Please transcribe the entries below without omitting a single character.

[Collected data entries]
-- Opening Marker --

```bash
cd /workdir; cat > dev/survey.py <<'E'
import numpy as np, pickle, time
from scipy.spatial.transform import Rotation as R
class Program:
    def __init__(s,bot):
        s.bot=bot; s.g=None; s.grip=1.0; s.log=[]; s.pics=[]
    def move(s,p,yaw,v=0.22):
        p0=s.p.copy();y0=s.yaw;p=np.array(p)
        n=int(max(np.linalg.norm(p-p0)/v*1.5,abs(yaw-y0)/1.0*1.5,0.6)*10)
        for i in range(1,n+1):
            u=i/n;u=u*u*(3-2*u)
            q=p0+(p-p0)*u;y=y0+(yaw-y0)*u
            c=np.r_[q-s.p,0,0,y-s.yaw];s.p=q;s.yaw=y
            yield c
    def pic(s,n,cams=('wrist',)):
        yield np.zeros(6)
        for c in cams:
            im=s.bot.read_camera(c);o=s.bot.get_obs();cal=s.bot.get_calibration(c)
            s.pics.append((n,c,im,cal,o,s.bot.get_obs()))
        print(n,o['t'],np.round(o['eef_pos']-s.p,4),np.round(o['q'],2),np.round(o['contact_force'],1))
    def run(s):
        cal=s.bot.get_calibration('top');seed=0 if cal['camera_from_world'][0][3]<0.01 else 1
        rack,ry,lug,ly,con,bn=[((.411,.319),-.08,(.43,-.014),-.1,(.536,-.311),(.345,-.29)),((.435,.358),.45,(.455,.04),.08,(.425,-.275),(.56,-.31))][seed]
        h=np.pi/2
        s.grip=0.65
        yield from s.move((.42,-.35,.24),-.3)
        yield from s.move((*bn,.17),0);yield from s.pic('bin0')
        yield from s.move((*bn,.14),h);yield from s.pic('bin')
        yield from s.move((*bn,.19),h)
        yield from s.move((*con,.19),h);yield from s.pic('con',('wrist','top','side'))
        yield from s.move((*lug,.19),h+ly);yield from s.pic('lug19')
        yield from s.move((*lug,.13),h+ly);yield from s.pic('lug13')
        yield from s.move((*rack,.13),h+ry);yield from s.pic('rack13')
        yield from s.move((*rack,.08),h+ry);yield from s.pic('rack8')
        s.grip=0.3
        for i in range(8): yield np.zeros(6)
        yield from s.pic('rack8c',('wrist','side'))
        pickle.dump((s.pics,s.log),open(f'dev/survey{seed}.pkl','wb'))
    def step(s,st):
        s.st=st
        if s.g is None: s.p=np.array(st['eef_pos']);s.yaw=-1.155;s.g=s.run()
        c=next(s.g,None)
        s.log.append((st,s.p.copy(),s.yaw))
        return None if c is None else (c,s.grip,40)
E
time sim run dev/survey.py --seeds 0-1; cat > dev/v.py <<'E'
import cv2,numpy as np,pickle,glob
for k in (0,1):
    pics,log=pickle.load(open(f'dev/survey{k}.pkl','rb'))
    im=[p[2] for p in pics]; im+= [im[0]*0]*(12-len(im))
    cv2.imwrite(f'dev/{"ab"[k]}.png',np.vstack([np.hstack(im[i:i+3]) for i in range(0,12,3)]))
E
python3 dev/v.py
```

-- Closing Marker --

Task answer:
```bash
cd /workdir; cat > dev/survey.py <<'E'
import numpy as np, pickle, time
from scipy.spatial.transform import Rotation as R
class Program:
    def __init__(s,bot):
        s.bot=bot; s.g=None; s.grip=1.0; s.log=[]; s.pics=[]
    def move(s,p,yaw,v=0.22):
        p0=s.p.copy();y0=s.yaw;p=np.array(p)
        n=int(max(np.linalg.norm(p-p0)/v*1.5,abs(yaw-y0)/1.0*1.5,0.6)*10)
        for i in range(1,n+1):
            u=i/n;u=u*u*(3-2*u)
            q=p0+(p-p0)*u;y=y0+(yaw-y0)*u
            c=np.r_[q-s.p,0,0,y-s.yaw];s.p=q;s.yaw=y
            yield c
    def pic(s,n,cams=('wrist',)):
        yield np.zeros(6)
        for c in cams:
            im=s.bot.read_camera(c);o=s.bot.get_obs();cal=s.bot.get_calibration(c)
            s.pics.append((n,c,im,cal,o,s.bot.get_obs()))
        print(n,o['t'],np.round(o['eef_pos']-s.p,4),np.round(o['q'],2),np.round(o['contact_force'],1))
    def run(s):
        cal=s.bot.get_calibration('top');seed=0 if cal['camera_from_world'][0][3]<0.01 else 1
        rack,ry,lug,ly,con,bn=[((.411,.319),-.08,(.43,-.014),-.1,(.536,-.311),(.345,-.29)),((.435,.358),.45,(.455,.04),.08,(.425,-.275),(.56,-.31))][seed]
        h=np.pi/2
        s.grip=0.65
        yield from s.move((.42,-.35,.24),-.3)
        yield from s.move((*bn,.17),0);yield from s.pic('bin0')
        yield from s.move((*bn,.14),h);yield from s.pic('bin')
        yield from s.move((*bn,.19),h)
        yield from s.move((*con,.19),h);yield from s.pic('con',('wrist','top','side'))
        yield from s.move((*lug,.19),h+ly);yield from s.pic('lug19')
        yield from s.move((*lug,.13),h+ly);yield from s.pic('lug13')
        yield from s.move((*rack,.13),h+ry);yield from s.pic('rack13')
        yield from s.move((*rack,.08),h+ry);yield from s.pic('rack8')
        s.grip=0.3
        for i in range(8): yield np.zeros(6)
        yield from s.pic('rack8c',('wrist','side'))
        pickle.dump((s.pics,s.log),open(f'dev/survey{seed}.pkl','wb'))
    def step(s,st):
        s.st=st
        if s.g is None: s.p=np.array(st['eef_pos']);s.yaw=-1.155;s.g=s.run()
        c=next(s.g,None)
        s.log.append((st,s.p.copy(),s.yaw))
        return None if c is None else (c,s.grip,40)
E
time sim run dev/survey.py --seeds 0-1; cat > dev/v.py <<'E'
import cv2,numpy as np,pickle,glob
for k in (0,1):
    pics,log=pickle.load(open(f'dev/survey{k}.pkl','rb'))
    im=[p[2] for p in pics]; im+= [im[0]*0]*(12-len(im))
    cv2.imwrite(f'dev/{"ab"[k]}.png',np.vstack([np.hstack(im[i:i+3]) for i in range(0,12,3)]))
E
python3 dev/v.py
```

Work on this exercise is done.